András Göllner: Comparing Canada’s Harper to Orbán relativizes predatory rule in Hungary

Popular talk radio host György Bolgár of Hungary’s Klubrádió interviewed Professor András Göllner, founder of the Canadian Hungarian Democratic Charter (CHDC) on Wednesday. (Part 1 is available here, and Part 2 here.) The Montreal-based academic and civil liberties activist was asked to speak to an article appearing in the New York Times, in which Canadian Prime Minister Stephen Harper is presented as a leader who for nine years “consistently limited the capacity of the public to understand what its government is doing, cloaking himself and his Conservative Party in an entitled secrecy, and the country in ignorance.”

This stinging criticism from a reputable international paper appeared, at least on the surface, to surprise Mr. Bolgár, and perhaps others in Hungary who have perceived Canada as a safe, model haven of enlightened liberal democracy. Could it be that authoritarian Hungarian Prime Minister Viktor Orbán is not alone in the western world when it comes to the wholesale dismantling of checks and balances, pluralism and liberal democratic governance?

One of the most important points in Dr. Göllner’s 15-minute interview on Klubrádió is that he throws a bucket of cold water on such parallels between Mr. Harper and Mr. Orbán, which are frequently made, and which unwittingly relativize the predatory and authoritarian nature of Fidesz rule in Hungary.

Dr. András Göllner

Dr. András Göllner

Dr. Göllner notes that a New York Times article about Canada’s prime minister is not such a “hot” news item here as a similar piece about Mr. Orbán would be in Hungary. It will have virtually no impact on the electoral outcome or on public discourse, he suggests.

In the Klubrádió interview, Dr. Göllner argued that unlike Hungary, the Canadian parliamentary system works: checks and balances, pluralism, constitutionalism and justice have not been eradicated, there is scrutinization inside and outside of Parliament, the ruling party is “not the only show in town.”

Critically, the Conservative Party of Canada is not a hegemonic power – while in Hungary virtually all the regional governments are Fidesz run (with only sprinkles of Socialist and Jobbik administrations, as well as independent, or nominally independent mayors in the smallest communities), in Canada the Tories don’t run everything. Alberta elected the New Democratic Party (NDP), Ontario and Quebec are Liberal, municipal governments are even further removed from one-party control and the kind of collusion that exists for example between the municipal governments of Budapest, Debrecen and Fidesz.

Despite the differences, it is worth pointing out, and Dr. Göllner does just this, that Mr. Orbán and Mr. Harper share the same campaign strategist – Arthur J. Finkelstein – which is naturally reflected in their approach to the press, to information and campaigning. But the ability of “getting away with murder” in Canada is much more restricted here than in Hungary. The leaders’ impulses may be the same – but their capacity is vastly different. Canada is a just society. Hungary is not. While Mr. Harper’s grip on power is brittle, the Fidesz-Jobbik’s grip is very firm.

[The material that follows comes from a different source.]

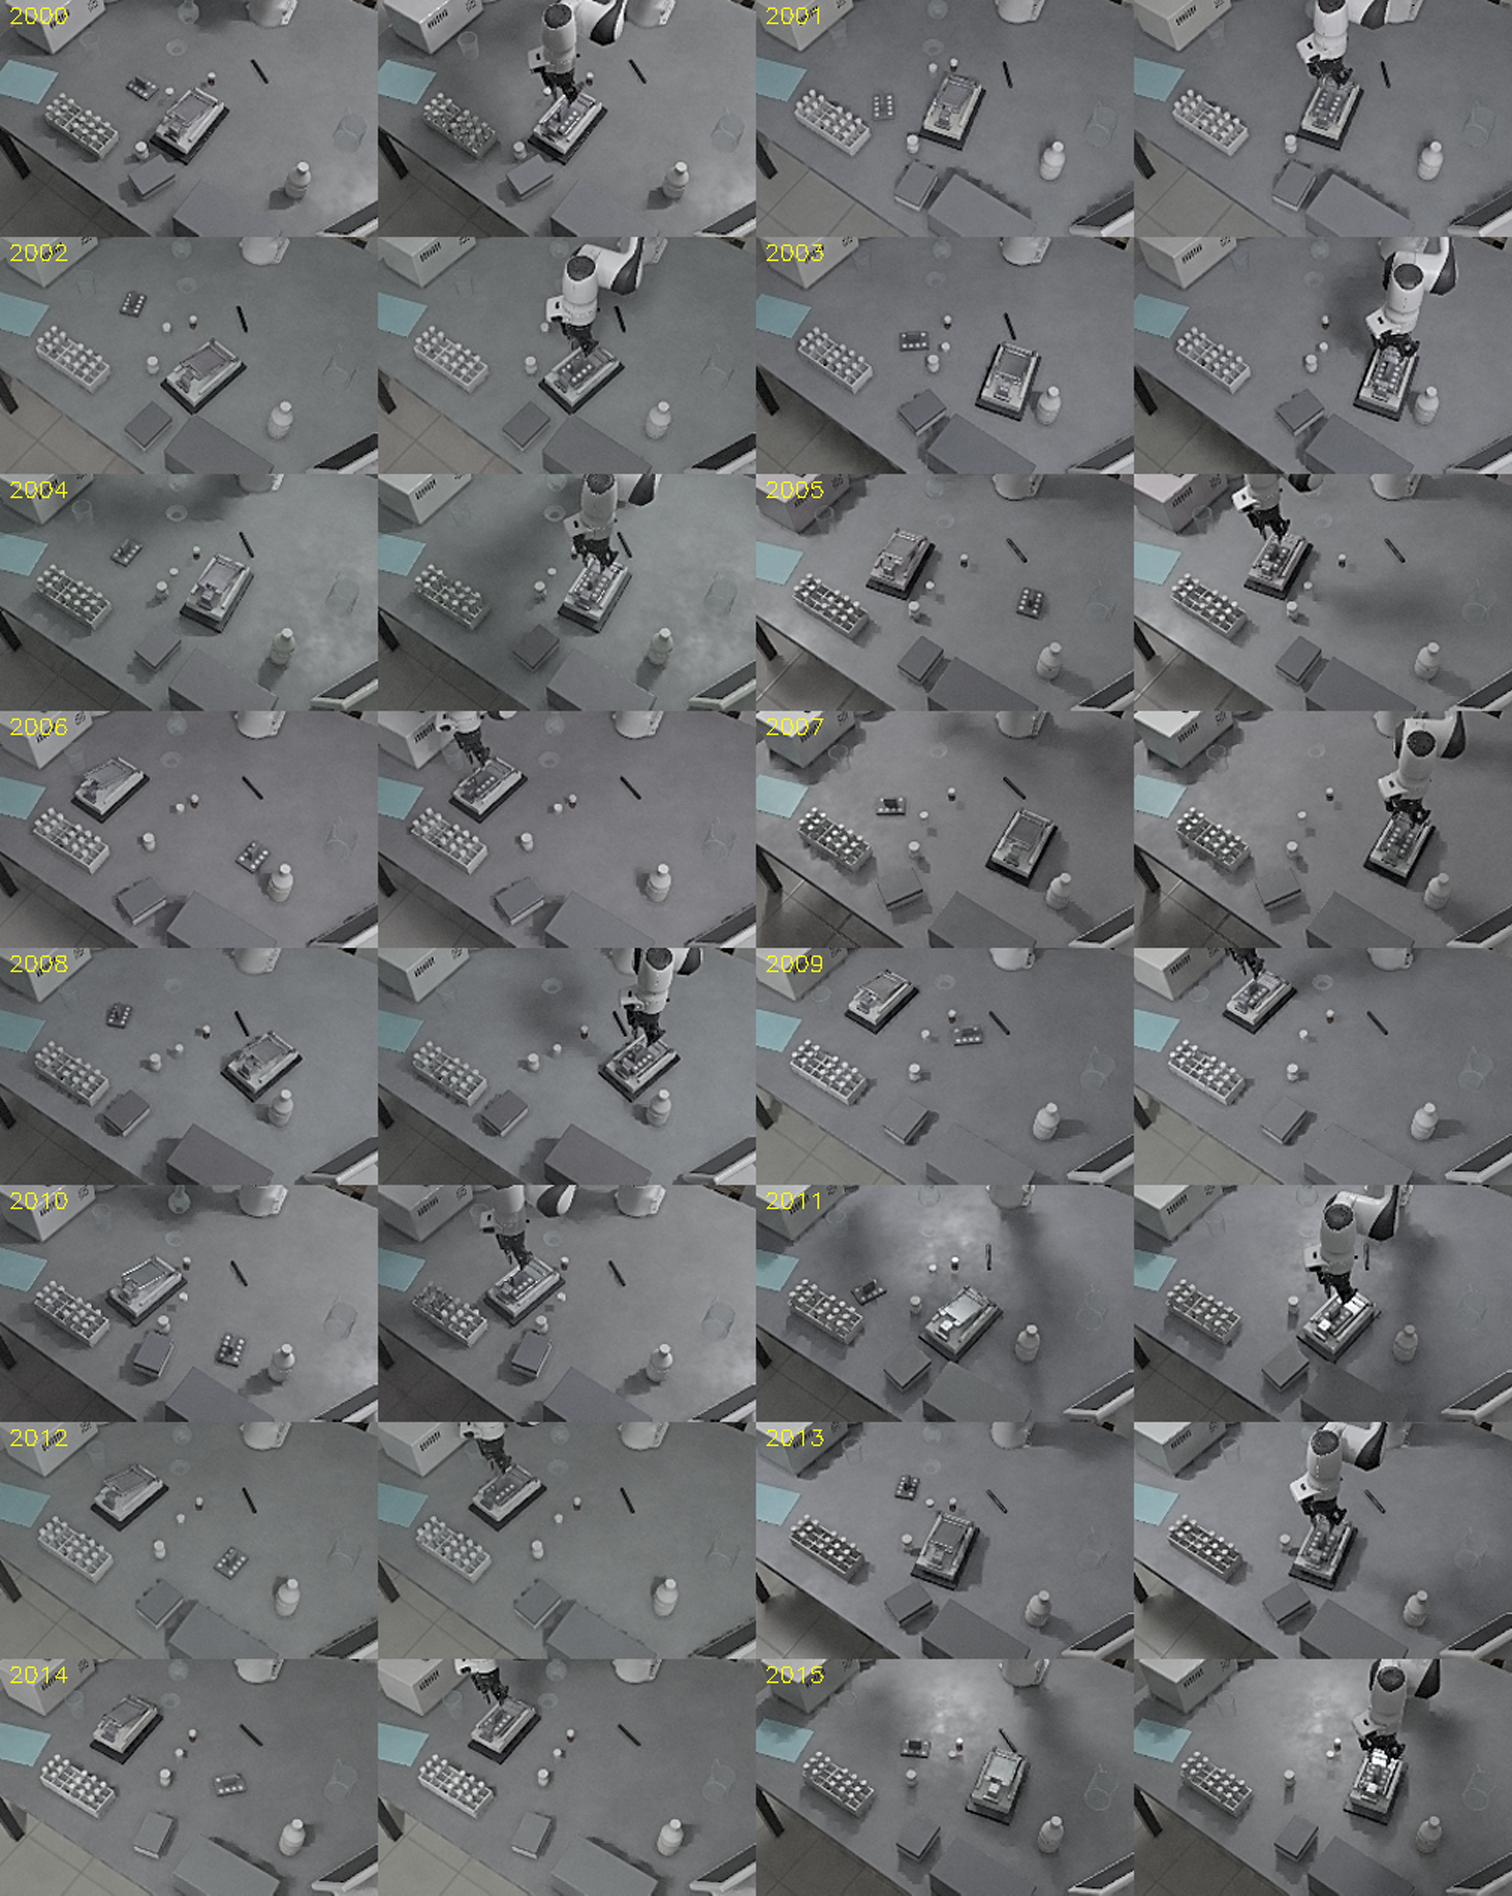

The Montreal-based Hungarian Canadian academic talked about the fallacy of “betting all of Hungary’s taxpayers’ money on one Canadian horse – a horse, that is likely to lose the race.”

The Orbán government, of course, is doing whatever it can to “buy” votes within the Hungarian Canadian diaspora, and is pumping larger amounts of money into the Hungarian Canadian community than ever before. The Hungarian Canadian Cultural Centre in Toronto (Torontói Magyar Ház) received nearly $600,000 from the Orbán regime this summer, in order to complete the construction of a new building. The planned Victims of Communism monument in Ottawa received some $115,000 in funding from Budapest this month.

“While Mr. Orbán may be able to get a significant proportion of the Hungarian diaspora to vote for him, he cannot manipulate them to the same degree as far as Canadian federal or provincial voting behaviour is concerned. The ethnic Hungarian vote is widely dispersed in Canada’s ridings, the impact in individual constituencies is virtually zero”–argues Dr. Göllner.

The CHDC founder also pointed out that while the Harper government’s support for Fidesz may be strong now, it could easily crumble, since the relationship is asymmetrical. Mr. Harper is far more important to Mr. Orbán, than Mr. Orbán is to Mr. Harper. At the moment, the Canadian opposition parties have nothing to do with Fidesz.

“In time, the Tories may follow suit, and bail out from the love in, despite the heavy investment by Mr. Orbán”–suggested Professor Göllner.

“Indeed the Fidesz’s one-sided approach, coupled to the growing evidence of Hungary’s rule of law violations, and Orbán’s pro-Putin stance could create serious problems for Hungarian Ambassador Bálint Ódor in the corridors of power in Ottawa. More evidence about the duplicitous nature of Fidesz’ approach to multiculturalism, immigration, ant-Semitism could turn into a serious liability,” Dr. Göllner added.